Di sisi lain, BMKG juga memastikan tim survei gabungan masih terus melakukan pengecekan dampak gempa di lapangan. Tim tersebut terdiri dari unsur pusat BMKG, Balai Besar Meteorologi Klimatologi dan Geofisika Wilayah IV, serta Unit Pelaksana Teknis di Maluku Utara dan Sulawesi Utara.

Berdasarkan hasil survei makroseismik, tingkat guncangan tertinggi tercatat mencapai skala VII MMI di Kecamatan Pulau Batang Dua. Tingkat guncangan ini dinilai sesuai dengan peta intensitas gempa yang sebelumnya telah dirilis BMKG.

Selain itu, tim juga menemukan jejak rendaman tsunami dengan ketinggian antara 0,5 hingga 1,5 meter di sejumlah wilayah pesisir. Lokasi yang teridentifikasi antara lain Bitung, Pulau Lembeh, Minahasa Utara, serta Minahasa Tenggara.

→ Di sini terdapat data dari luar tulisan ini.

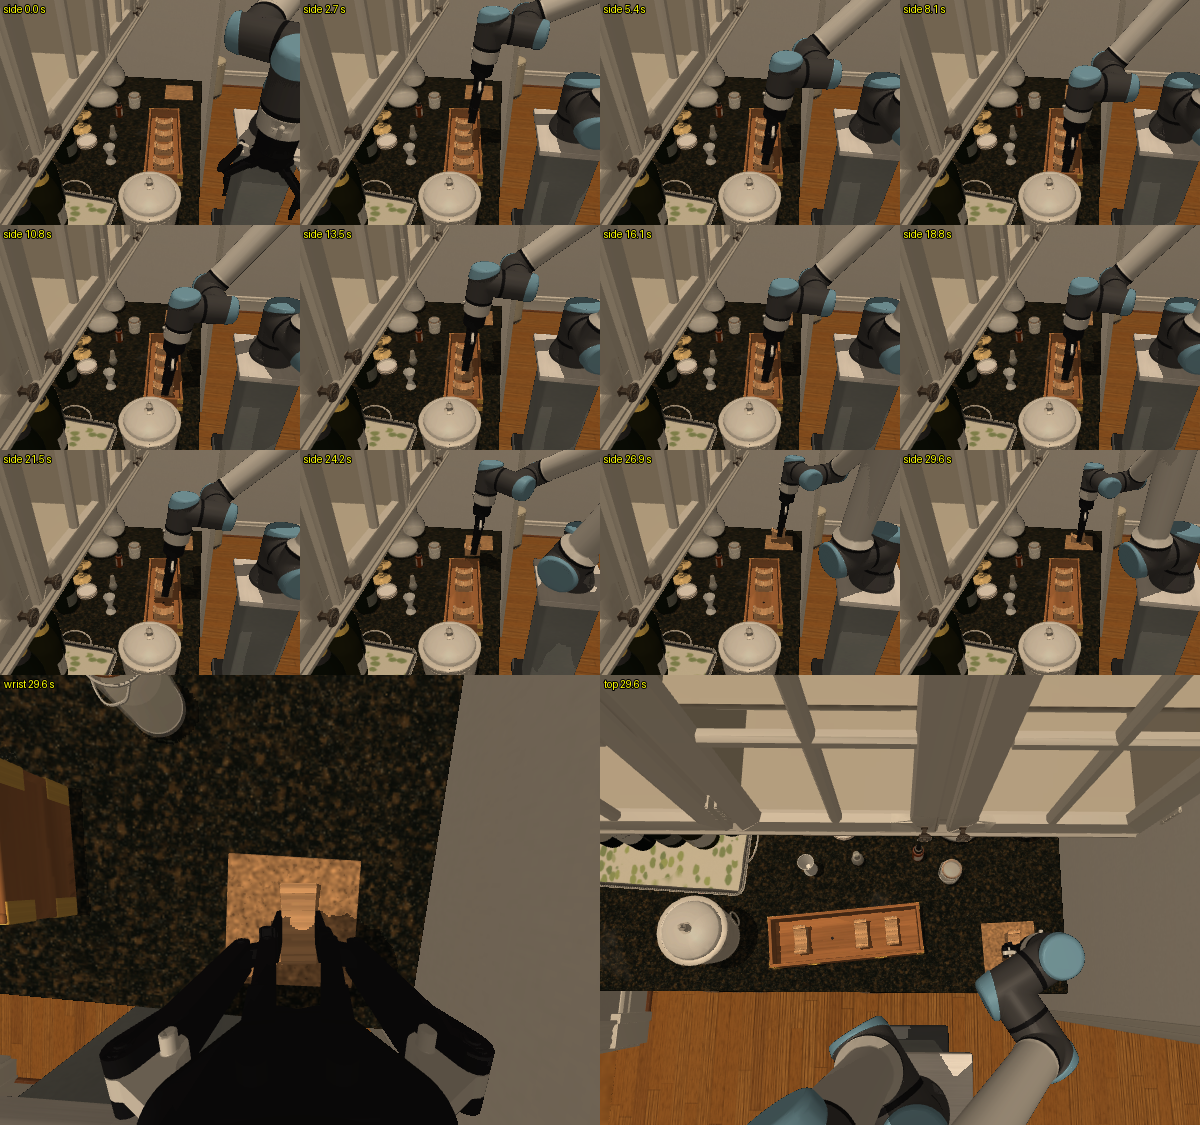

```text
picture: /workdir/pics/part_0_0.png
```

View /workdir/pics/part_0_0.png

Temuan tersebut dinilai sejalan dengan peringatan dini tsunami berstatus siaga yang sempat dikeluarkan saat gempa utama terjadi.

Untuk meningkatkan keselamatan masyarakat selama masa pemulihan, BMKG juga melakukan pengukuran mikrozonasi. Langkah ini bertujuan memetakan kerentanan tanah terhadap potensi likuefaksi dan longsor di wilayah terdampak.

Selain itu, sosialisasi mitigasi bencana kepada masyarakat juga terus digencarkan guna mencegah penyebaran informasi yang tidak benar terkait aktivitas gempa.